She waited 30 minutes for her son Biron to get out of his speech therapy class, three hours on the bus to get him from their small community in rural Ecuador to the class in Riobamba, and three years for him to finally say his first word, which she said beaming with pride, was “mama.”            

Biron was born with no roof in his mouth. This birth defect has made it very difficult for him to eat and drink throughout his life, and seriously stunted his linguistic development.

“I felt happy when he spoke and I saw that he was recovering. I felt like anything was possible, I asked god for him to recover and he is with the help of the foundation (MEDLIFE), thank god.”        

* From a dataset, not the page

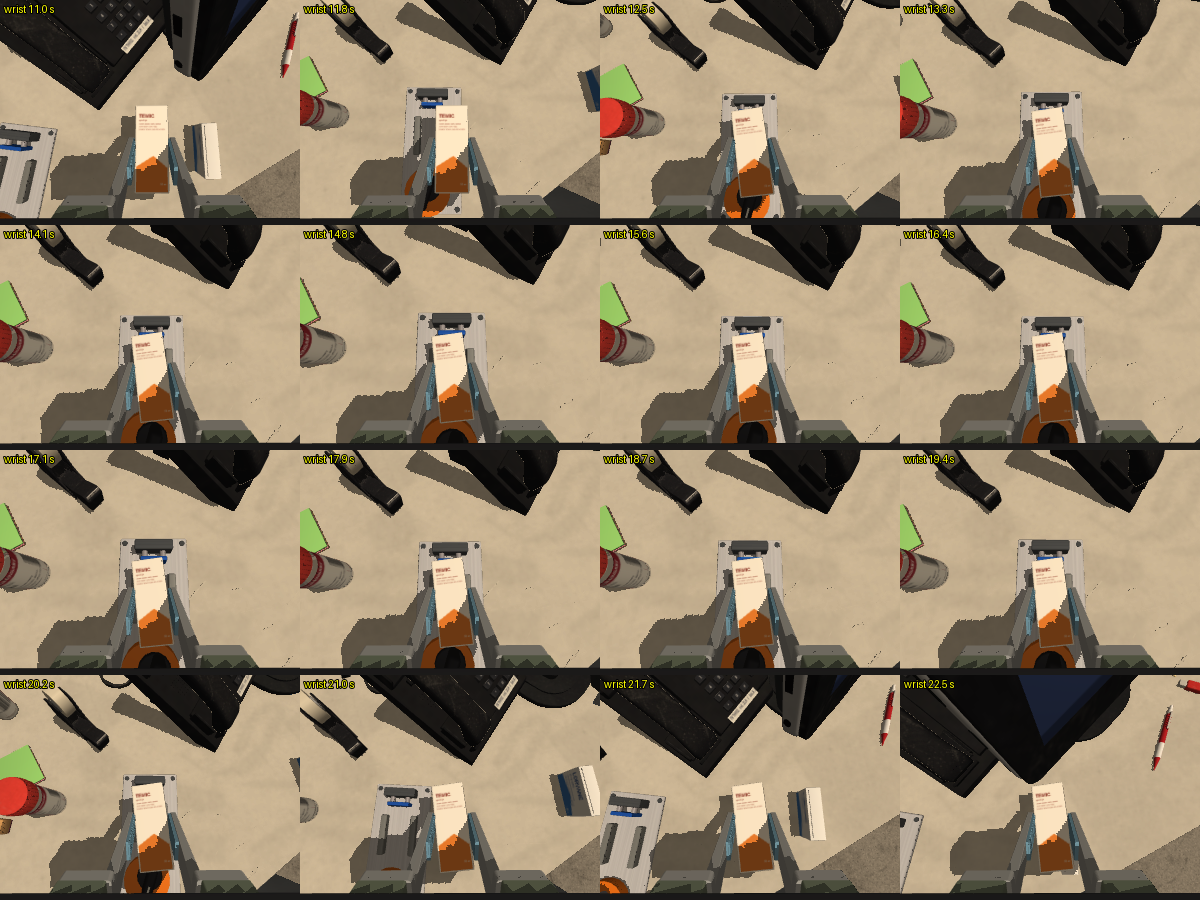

Elsa first realized something was wrong with Biron right after he was born, when he wasn’t able to breast feed normally. She tried feeding him powdered milk, an expensive thing to buy for a poor farming family, but still the milk would come out of his nose. She was never able to afford to take him to a doctor, or to figure out how to navigate Ecuador’s confusing public healthcare system on her own, but she eventually figured out how to feed him as an infant by plugging his nose and pouring powdered milk into his mouth.

  As he got older, when he would try and eat solid food, it would get stuck in his nose. At close to age 3 he still was not able to properly pronounce any word.

“I have many hopes for him, but sometimes because of money it isn’t a possibility. I want him to be able to speak well and be normal with other kids,” said Elsa, as she sat on a bench near a fountain in a plaza in Riobamba after speech therapy.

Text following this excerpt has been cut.